2.90 to the price of a ticket. Given our experience of the introduction and then the hike in air passenger duty, and then the recent increase in fuel costs, there should not be in the short to medium term at that sort of rate any great impact.

  Q249 Mr Challen: If you have not modelled it and come to calculations, where does that leave the Government's White Paper forecasting this huge growth in passenger traffic?

  Mr Toms: In producing the White Paper the Government went through a very large-scale transport forecasting process and conducted a series of tests on the sensitivity of traffic volumes to rises in costs. They effectively said that if there is an environmental add-on to the costs of operation, what does that do to demand. Using previously calibrated demand elasticity figures that demonstrated that even with a doubling of the environmental components in the cost of aviation, the Government's traffic forecasts were still robust at the expected level of growth of around 3.5% in the south-east; so a lot of modelling work has been done; it is just that there is still a lot of uncertainty.

  Q250 Mr Challen: It is definitely not crystal-ball gazing, then. We can be sure of that. I had one query on your statement at 4.7 that there is a powerful economic and social case for aviation to take some of the remaining capacity, that is the world's environmental capacity. Do you believe there is a spare capacity around in terms of the world's environmental capacity?

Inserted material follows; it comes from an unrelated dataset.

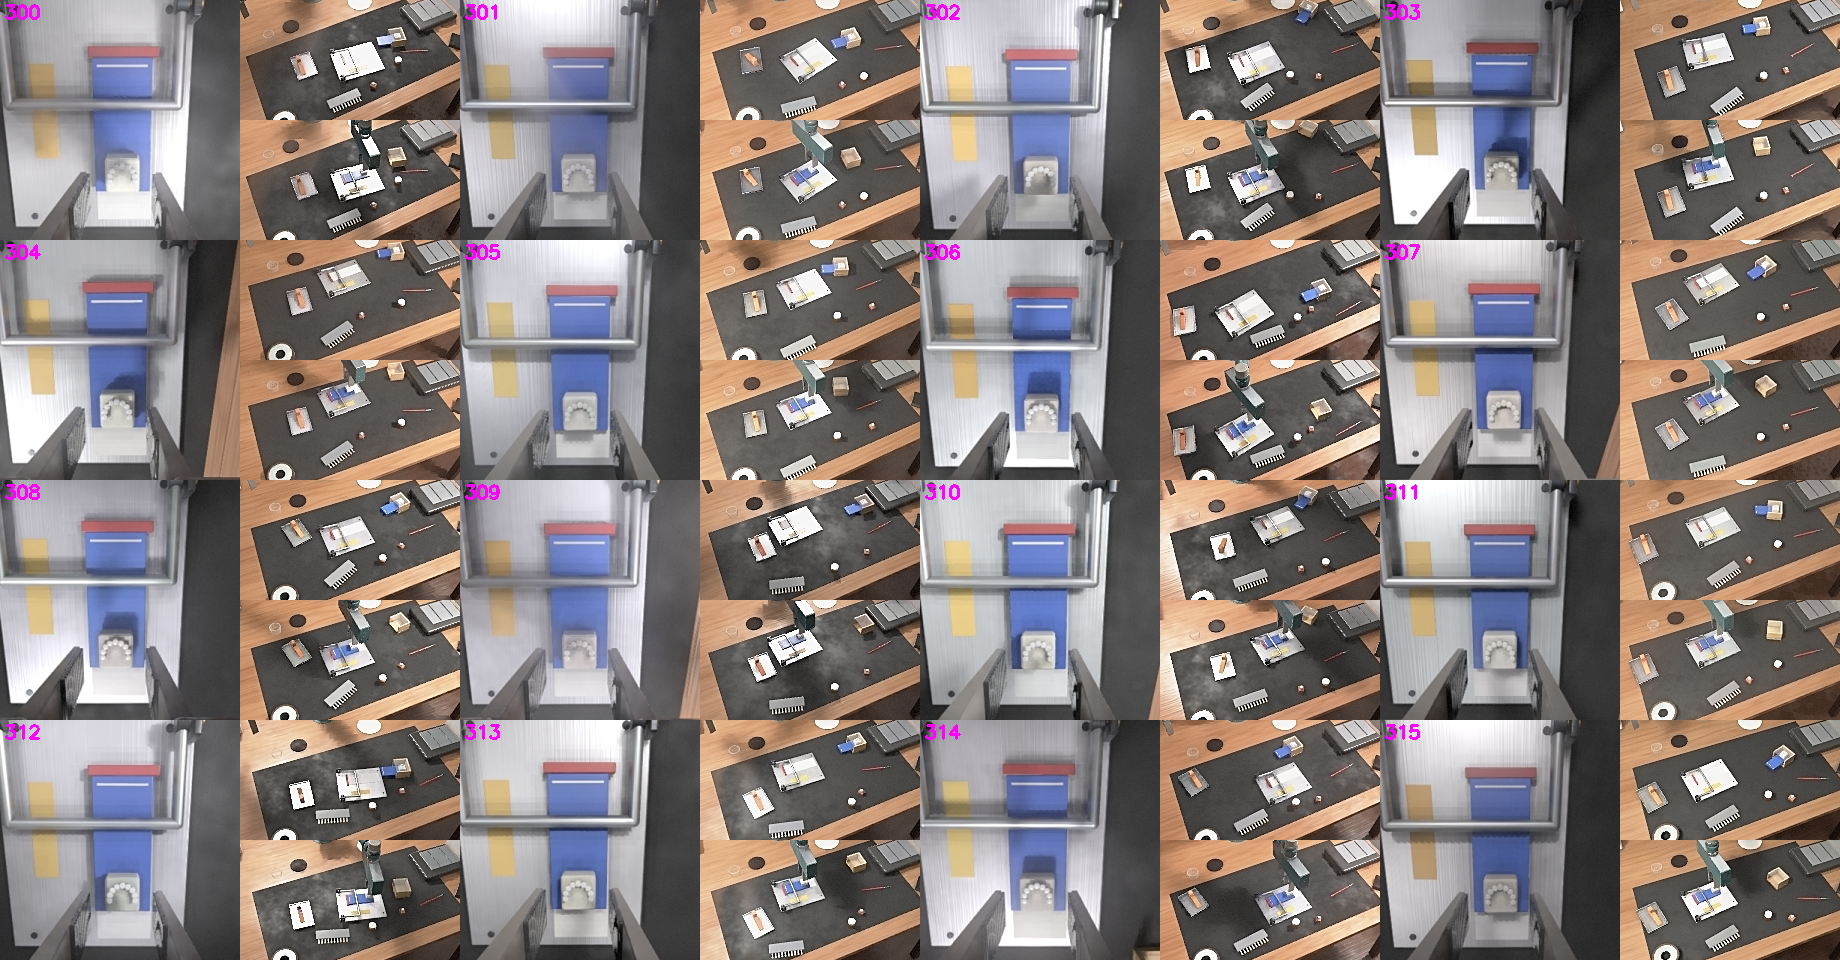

  Mr Hardwick: By "remaining capacity" we mean the capacity left after basic human needs have been met, and the needs of developing countries. It is not the belief that there is some stuff slushing around there that we can get hold of; it is that which is left to industrial society or to society after the needs of human beings, for their existence, and other absolute essentials are ring-fenced. It is the rest, and it is us competing against power generation, manufacturers or any other industry or any other use of carbon.

  Mr Toms: There is a reasonable case for saying that in the event of the number of carbon credits being reduced, it is likely that a significant proportion of aviation will be in the category of last month's standing, because other sectors will be able to adapt and reduce their emissions credits with greater flexibility.

  Chairman: Thank you very much indeed.